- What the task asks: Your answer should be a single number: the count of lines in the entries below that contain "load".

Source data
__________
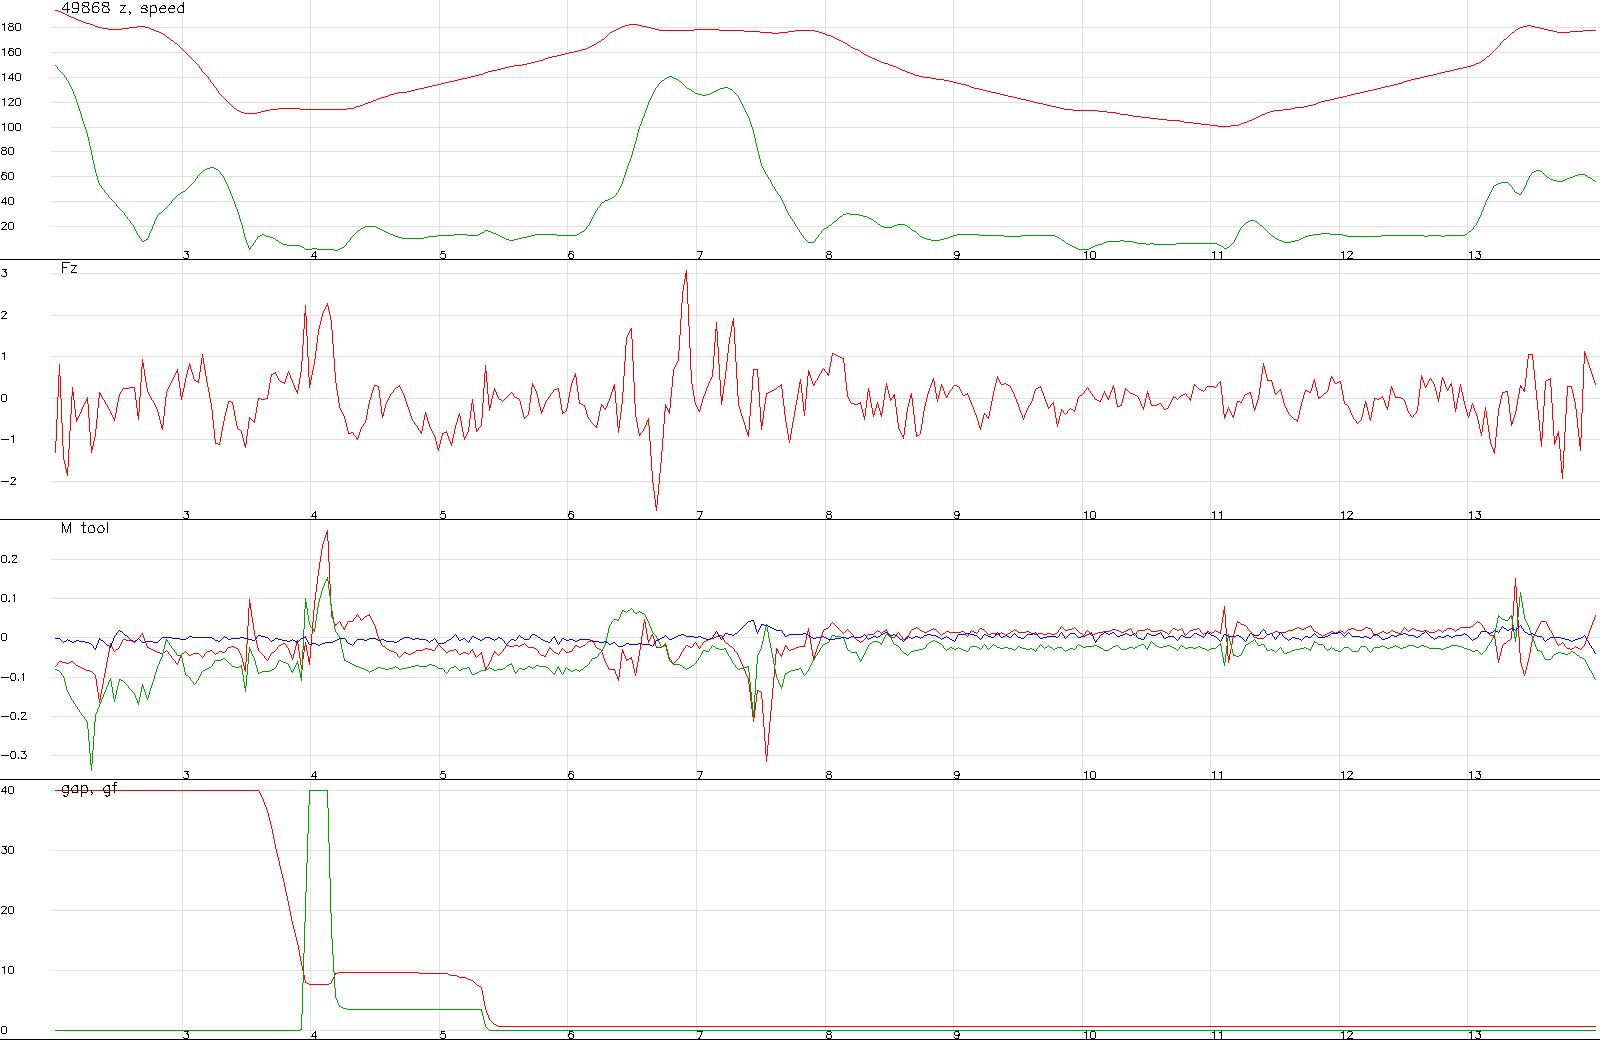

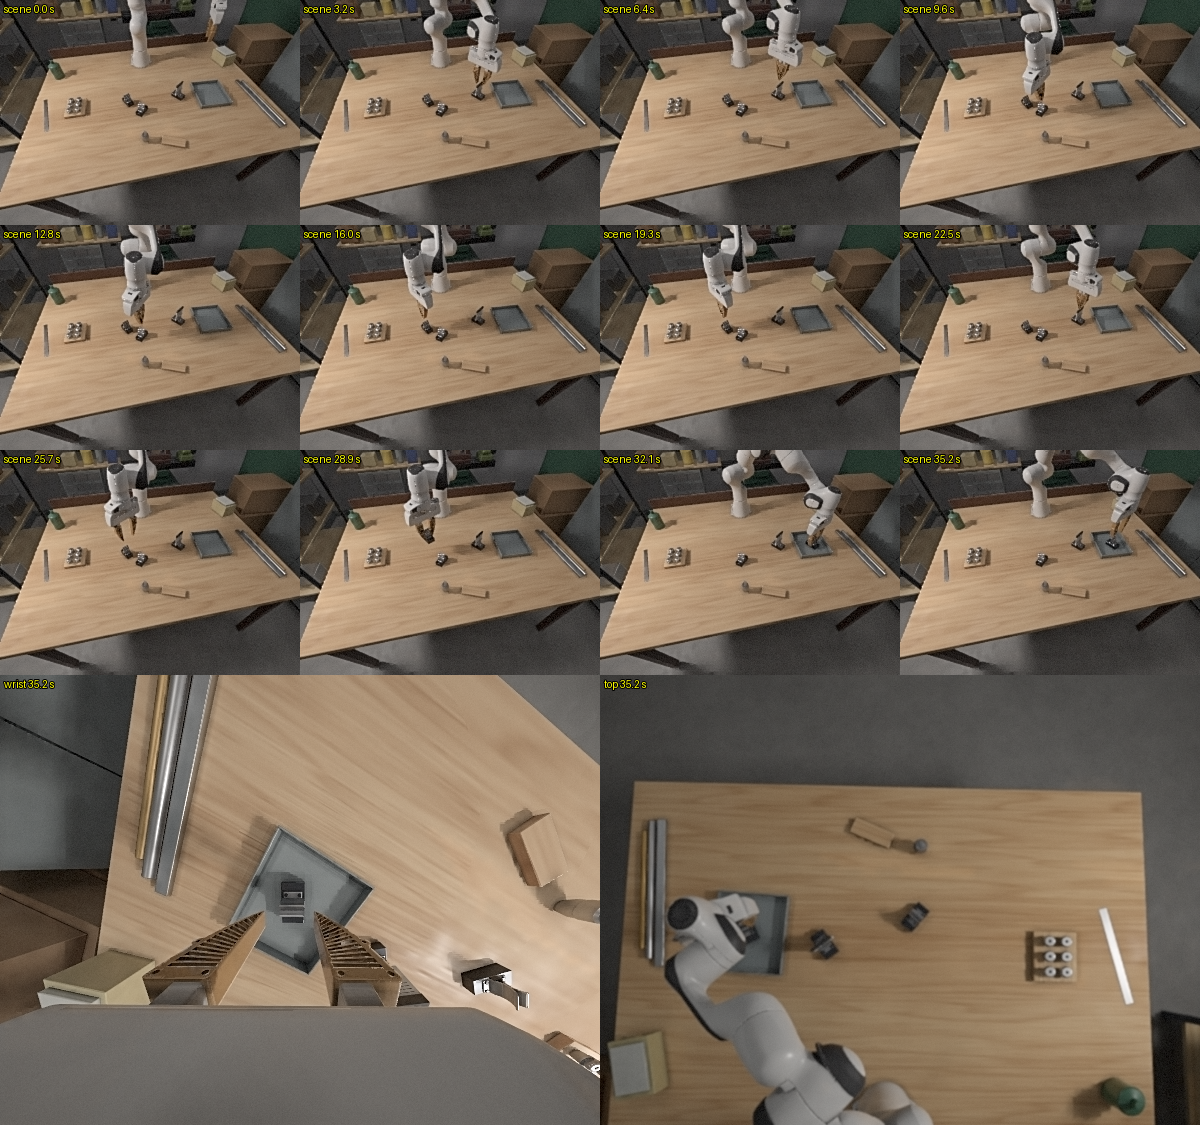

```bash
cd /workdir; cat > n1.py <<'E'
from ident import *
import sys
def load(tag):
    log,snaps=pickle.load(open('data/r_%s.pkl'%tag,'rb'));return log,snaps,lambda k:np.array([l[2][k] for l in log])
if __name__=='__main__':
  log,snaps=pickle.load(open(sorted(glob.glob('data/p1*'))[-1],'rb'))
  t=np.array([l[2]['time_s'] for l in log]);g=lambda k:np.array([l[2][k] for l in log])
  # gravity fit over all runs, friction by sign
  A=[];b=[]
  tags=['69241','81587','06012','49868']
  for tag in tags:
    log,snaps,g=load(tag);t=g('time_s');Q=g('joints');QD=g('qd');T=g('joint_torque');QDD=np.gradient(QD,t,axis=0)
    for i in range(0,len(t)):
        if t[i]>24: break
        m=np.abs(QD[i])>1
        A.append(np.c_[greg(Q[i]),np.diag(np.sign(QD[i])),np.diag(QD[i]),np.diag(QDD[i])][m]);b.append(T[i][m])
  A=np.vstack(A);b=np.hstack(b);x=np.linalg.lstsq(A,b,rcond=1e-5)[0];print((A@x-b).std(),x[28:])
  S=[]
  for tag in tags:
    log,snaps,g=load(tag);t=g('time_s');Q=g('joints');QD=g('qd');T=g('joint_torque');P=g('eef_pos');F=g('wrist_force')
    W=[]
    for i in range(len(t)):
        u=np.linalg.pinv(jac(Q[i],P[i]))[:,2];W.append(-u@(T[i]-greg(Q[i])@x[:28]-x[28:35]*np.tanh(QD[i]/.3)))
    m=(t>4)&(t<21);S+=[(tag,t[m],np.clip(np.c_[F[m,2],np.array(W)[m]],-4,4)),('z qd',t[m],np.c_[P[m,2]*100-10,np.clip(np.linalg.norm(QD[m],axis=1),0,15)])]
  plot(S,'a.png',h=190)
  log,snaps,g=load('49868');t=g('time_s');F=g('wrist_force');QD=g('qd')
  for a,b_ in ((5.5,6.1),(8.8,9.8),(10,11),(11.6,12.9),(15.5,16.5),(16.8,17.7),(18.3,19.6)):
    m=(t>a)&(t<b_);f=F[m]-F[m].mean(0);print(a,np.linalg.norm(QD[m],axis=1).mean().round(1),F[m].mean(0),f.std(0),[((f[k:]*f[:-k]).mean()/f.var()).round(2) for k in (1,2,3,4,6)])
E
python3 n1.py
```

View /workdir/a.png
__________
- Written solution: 6